I don’t know that I would presume to know enough to give advice to anyone but I can tell you what I wish my younger self had known. Read, read more than you think you should, read about biology, read about math and read about everything in between. The more you read, the easier it is to identify interesting areas of research over time.
Write, write every day. Even if it is one paragraph explaining your thinking or a summary of a paper, write. Writing good papers is a learned skill. Pay attention to detail, use your writing to ask if someone can understand it without your having to explain it.
Biology is complex and fascinating but for a mathematical scientist, the barrier to entry may be hard given how many facts you need to know to get to the basics. Your collaborators should be those you feel comfortable asking questions and it should be a partnership. Finding good partners in science in general, but particularly in interdisciplinary fields, is key. Using forums such as group meetings to present your work, explain the math, and so on, are small but critical steps in lowering the jargon barrier that comes with interdisciplinary research.
What do you like to do in your spare time outside of work?
I have a full life outside of work – I have two children and at this stage much of our time is spent getting them to various activities.
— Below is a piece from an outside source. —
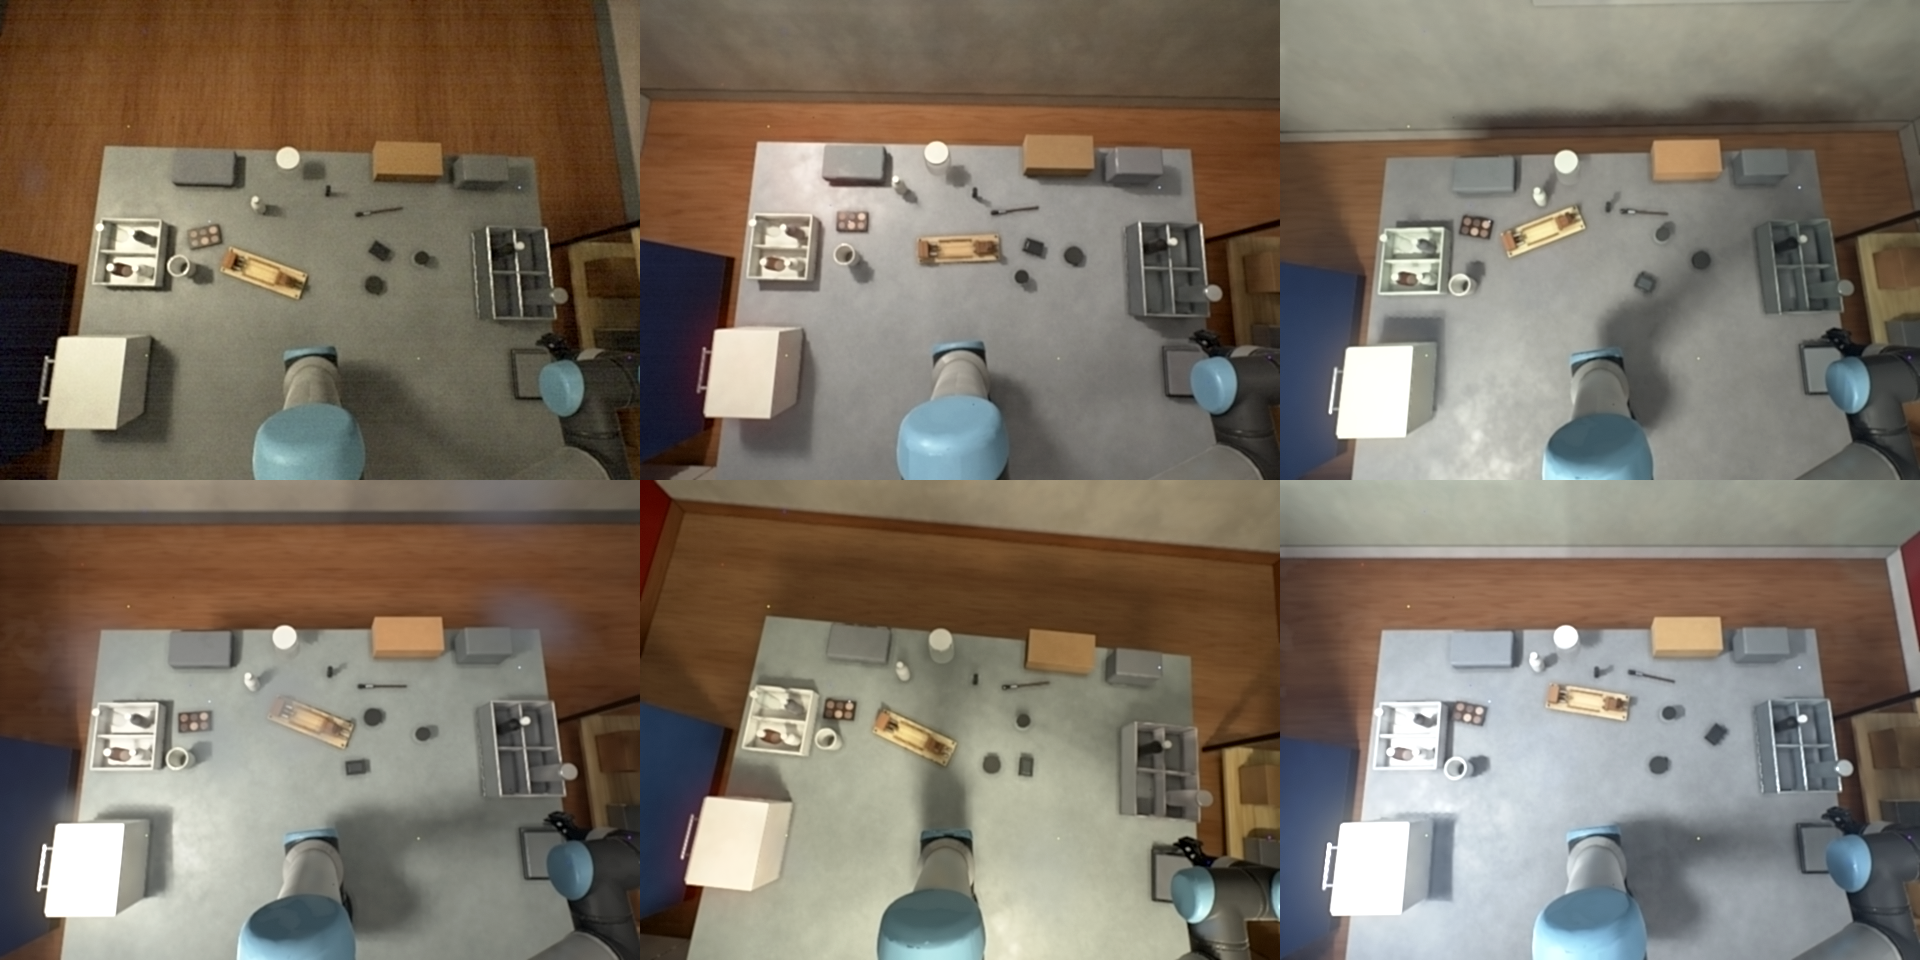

I enjoy a lot of recreational activities – knitting, reading fiction of various genres, running, and yoga. In the spirit of boundaries that I mentioned earlier, I’ve come to realize that various aspects of work can expand to take up all the available time. To avoid that from happening, sometimes, I’ll just mark personal time on the calendar to re-establish porous boundaries. This was a very useful trick while dealing with the worst of the pandemic.
Any final comments or advice?
Compared to when I was in graduate school, there are so many more resources available online, through journals, through society websites, and through social media. This is a powerful acknowledgement of how research is not a one-size-fits-all. Trainees can avail themselves of all these but sometimes having too many resources can also get overwhelming. I would advocate for some self-awareness. Please think about your working style, what type of mentoring best suits you and seek the necessary resources. Build your network of mentors, use your peers for peer-mentoring, and make sure you get the support you need. This is your journey. It needn’t look like mine or anyone else’s. And the final thing – if you have a seat at the table, then you have a voice at the table. Use it wisely.